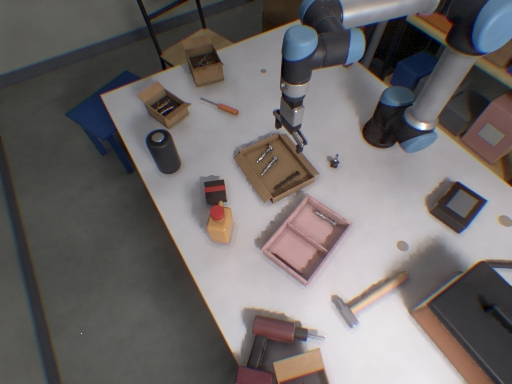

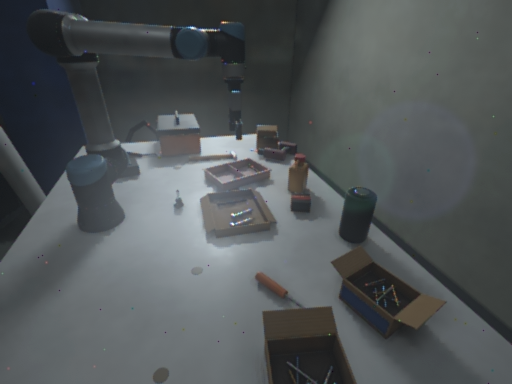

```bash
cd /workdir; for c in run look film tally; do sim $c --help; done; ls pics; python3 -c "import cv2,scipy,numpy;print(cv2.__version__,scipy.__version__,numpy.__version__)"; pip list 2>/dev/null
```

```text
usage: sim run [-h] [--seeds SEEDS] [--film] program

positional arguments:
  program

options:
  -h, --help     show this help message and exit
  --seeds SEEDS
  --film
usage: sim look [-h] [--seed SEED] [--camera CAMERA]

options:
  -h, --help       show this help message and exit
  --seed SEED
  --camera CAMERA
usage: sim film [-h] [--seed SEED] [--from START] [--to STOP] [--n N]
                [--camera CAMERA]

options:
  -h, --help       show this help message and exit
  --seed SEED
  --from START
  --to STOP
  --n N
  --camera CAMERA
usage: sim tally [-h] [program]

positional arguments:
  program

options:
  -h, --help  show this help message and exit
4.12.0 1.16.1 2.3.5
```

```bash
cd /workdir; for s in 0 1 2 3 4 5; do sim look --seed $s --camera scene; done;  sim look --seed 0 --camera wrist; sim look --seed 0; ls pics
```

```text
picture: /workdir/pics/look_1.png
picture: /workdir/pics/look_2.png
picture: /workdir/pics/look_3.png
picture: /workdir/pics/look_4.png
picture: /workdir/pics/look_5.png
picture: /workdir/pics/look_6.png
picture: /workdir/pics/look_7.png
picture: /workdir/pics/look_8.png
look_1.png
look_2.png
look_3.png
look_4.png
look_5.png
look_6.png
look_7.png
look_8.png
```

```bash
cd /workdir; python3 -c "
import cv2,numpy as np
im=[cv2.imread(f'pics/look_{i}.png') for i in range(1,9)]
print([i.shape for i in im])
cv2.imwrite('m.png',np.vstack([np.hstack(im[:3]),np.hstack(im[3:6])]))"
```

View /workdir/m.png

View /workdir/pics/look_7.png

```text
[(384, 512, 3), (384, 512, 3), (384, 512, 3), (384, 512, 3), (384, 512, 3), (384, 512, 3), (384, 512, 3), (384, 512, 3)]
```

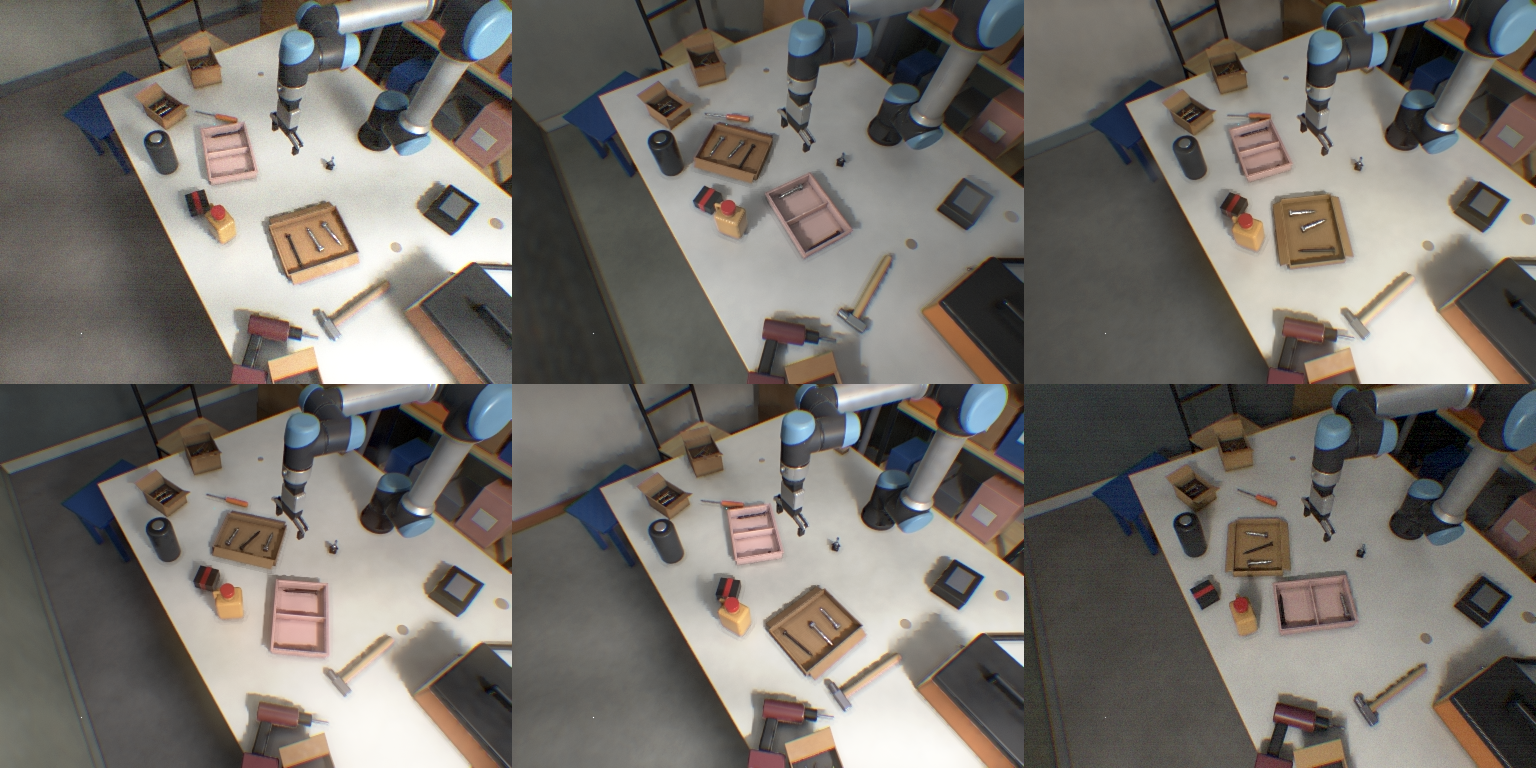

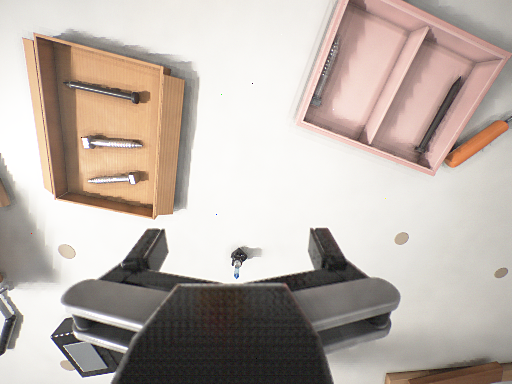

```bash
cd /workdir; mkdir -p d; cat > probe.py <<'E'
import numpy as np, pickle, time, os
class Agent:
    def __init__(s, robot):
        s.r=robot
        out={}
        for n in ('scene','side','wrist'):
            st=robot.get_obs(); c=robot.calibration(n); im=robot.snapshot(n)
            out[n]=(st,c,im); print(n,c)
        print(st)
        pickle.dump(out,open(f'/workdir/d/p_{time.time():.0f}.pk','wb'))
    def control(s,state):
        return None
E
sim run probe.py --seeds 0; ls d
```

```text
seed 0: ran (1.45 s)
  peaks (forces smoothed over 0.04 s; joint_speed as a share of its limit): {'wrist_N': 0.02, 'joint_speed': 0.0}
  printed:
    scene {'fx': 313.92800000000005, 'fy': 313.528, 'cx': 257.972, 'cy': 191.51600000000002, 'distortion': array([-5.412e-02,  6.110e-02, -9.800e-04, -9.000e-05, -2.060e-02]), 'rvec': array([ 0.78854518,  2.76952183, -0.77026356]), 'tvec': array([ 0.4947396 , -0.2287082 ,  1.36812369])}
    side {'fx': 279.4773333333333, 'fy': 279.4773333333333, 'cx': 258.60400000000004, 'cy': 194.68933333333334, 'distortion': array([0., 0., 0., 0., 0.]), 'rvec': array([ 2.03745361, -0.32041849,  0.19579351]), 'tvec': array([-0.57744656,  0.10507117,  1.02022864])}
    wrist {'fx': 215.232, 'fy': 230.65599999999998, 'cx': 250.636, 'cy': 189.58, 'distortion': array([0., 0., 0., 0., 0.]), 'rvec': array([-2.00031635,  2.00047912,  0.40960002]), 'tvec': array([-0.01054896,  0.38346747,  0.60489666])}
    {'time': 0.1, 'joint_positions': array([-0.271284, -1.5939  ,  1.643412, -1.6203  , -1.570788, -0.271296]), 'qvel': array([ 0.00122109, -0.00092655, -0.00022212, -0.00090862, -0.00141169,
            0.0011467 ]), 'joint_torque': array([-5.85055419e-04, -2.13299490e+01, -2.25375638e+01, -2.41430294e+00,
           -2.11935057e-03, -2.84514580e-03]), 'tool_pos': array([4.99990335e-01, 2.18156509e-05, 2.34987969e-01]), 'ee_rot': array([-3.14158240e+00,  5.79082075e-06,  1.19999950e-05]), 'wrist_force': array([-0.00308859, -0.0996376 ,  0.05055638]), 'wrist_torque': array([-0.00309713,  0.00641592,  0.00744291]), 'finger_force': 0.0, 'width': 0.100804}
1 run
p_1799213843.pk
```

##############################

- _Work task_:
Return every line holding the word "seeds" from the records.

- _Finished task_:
usage: sim run [-h] [--seeds SEEDS] [--film] program
  --seeds SEEDS
sim run probe.py --seeds 0; ls d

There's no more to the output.